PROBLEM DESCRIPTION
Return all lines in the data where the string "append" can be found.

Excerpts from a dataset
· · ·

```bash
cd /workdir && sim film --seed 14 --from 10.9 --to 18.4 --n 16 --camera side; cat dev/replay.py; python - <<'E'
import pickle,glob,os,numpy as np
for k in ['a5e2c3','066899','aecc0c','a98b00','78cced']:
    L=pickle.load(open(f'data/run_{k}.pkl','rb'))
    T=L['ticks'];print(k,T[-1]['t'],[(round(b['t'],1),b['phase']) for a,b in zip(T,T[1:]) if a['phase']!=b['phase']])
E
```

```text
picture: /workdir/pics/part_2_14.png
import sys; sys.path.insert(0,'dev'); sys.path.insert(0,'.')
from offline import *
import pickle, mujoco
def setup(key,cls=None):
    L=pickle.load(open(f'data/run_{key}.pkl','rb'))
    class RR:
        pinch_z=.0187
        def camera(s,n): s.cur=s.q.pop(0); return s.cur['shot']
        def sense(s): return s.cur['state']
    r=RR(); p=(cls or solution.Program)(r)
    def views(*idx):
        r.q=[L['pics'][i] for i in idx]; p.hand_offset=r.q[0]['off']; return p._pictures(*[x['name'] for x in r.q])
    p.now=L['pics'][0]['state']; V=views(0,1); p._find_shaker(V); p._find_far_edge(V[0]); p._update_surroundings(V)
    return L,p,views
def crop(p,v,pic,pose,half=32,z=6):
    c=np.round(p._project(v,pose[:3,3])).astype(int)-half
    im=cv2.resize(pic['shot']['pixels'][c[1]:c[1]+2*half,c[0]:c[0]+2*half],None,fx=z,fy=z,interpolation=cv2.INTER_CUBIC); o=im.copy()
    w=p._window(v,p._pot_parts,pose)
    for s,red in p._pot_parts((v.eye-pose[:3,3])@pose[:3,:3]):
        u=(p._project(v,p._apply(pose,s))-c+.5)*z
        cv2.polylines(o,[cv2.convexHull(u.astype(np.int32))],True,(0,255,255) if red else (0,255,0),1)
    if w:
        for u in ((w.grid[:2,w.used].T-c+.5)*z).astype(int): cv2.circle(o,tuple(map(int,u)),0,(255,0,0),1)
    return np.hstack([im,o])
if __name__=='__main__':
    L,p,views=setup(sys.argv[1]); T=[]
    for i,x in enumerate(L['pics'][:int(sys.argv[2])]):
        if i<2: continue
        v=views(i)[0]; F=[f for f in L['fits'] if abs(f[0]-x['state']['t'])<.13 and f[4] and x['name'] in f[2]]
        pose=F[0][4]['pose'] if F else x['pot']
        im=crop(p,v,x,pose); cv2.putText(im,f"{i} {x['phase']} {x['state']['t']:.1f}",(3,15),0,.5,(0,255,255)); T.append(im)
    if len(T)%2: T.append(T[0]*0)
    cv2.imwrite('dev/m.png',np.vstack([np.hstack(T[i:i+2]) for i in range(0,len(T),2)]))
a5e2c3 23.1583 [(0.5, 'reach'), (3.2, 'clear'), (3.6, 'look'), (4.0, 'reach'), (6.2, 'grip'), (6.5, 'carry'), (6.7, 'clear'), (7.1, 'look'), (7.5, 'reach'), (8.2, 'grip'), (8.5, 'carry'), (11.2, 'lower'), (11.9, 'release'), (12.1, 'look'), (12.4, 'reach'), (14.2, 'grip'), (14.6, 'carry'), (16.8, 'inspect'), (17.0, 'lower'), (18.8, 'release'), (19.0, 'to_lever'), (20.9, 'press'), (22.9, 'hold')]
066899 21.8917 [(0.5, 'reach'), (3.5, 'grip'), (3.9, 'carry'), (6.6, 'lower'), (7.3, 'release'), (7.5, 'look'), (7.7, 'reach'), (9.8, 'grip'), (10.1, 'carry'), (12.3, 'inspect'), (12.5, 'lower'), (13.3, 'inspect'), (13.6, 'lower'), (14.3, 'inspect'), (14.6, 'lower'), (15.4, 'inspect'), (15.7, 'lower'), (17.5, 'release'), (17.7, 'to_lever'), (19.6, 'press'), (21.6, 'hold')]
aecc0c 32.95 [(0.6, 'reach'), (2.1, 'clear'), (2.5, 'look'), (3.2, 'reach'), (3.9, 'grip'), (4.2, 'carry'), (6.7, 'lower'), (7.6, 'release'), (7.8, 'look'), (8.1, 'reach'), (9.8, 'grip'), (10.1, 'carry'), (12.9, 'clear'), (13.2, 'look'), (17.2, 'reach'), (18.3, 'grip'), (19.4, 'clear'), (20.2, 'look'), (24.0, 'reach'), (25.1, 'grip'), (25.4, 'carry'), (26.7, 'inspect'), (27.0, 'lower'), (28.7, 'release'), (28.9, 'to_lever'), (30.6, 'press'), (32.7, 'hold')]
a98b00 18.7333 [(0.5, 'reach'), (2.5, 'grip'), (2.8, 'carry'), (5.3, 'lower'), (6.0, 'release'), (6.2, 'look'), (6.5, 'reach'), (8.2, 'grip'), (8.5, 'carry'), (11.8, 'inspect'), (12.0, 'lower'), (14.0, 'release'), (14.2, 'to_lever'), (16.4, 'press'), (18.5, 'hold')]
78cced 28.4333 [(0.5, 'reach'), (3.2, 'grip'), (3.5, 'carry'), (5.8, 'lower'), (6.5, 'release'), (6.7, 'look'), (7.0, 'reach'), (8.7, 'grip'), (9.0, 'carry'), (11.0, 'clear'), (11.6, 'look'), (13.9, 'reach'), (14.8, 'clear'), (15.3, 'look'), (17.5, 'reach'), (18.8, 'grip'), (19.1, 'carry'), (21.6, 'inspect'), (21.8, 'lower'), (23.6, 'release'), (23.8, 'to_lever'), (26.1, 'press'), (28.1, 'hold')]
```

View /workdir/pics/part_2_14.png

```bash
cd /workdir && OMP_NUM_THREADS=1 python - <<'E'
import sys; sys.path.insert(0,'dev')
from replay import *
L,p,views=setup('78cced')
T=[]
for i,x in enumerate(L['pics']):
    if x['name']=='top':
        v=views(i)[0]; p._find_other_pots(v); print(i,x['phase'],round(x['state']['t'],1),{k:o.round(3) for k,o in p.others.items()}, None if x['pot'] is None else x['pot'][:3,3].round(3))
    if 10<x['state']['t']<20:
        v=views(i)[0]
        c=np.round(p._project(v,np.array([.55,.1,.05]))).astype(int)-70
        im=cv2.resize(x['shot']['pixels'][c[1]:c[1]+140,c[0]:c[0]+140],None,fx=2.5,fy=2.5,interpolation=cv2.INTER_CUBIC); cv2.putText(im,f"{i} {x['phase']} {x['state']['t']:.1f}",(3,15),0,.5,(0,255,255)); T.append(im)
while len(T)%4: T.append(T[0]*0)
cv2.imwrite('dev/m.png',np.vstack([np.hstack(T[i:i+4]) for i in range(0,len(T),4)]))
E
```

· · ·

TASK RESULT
        im=crop(p,v,x,pose); cv2.putText(im,f"{i} {x['phase']} {x['state']['t']:.1f}",(3,15),0,.5,(0,255,255)); T.append(im)
    if len(T)%2: T.append(T[0]*0)
        im=cv2.resize(x['shot']['pixels'][c[1]:c[1]+140,c[0]:c[0]+140],None,fx=2.5,fy=2.5,interpolation=cv2.INTER_CUBIC); cv2.putText(im,f"{i} {x['phase']} {x['state']['t']:.1f}",(3,15),0,.5,(0,255,255)); T.append(im)
while len(T)%4: T.append(T[0]*0)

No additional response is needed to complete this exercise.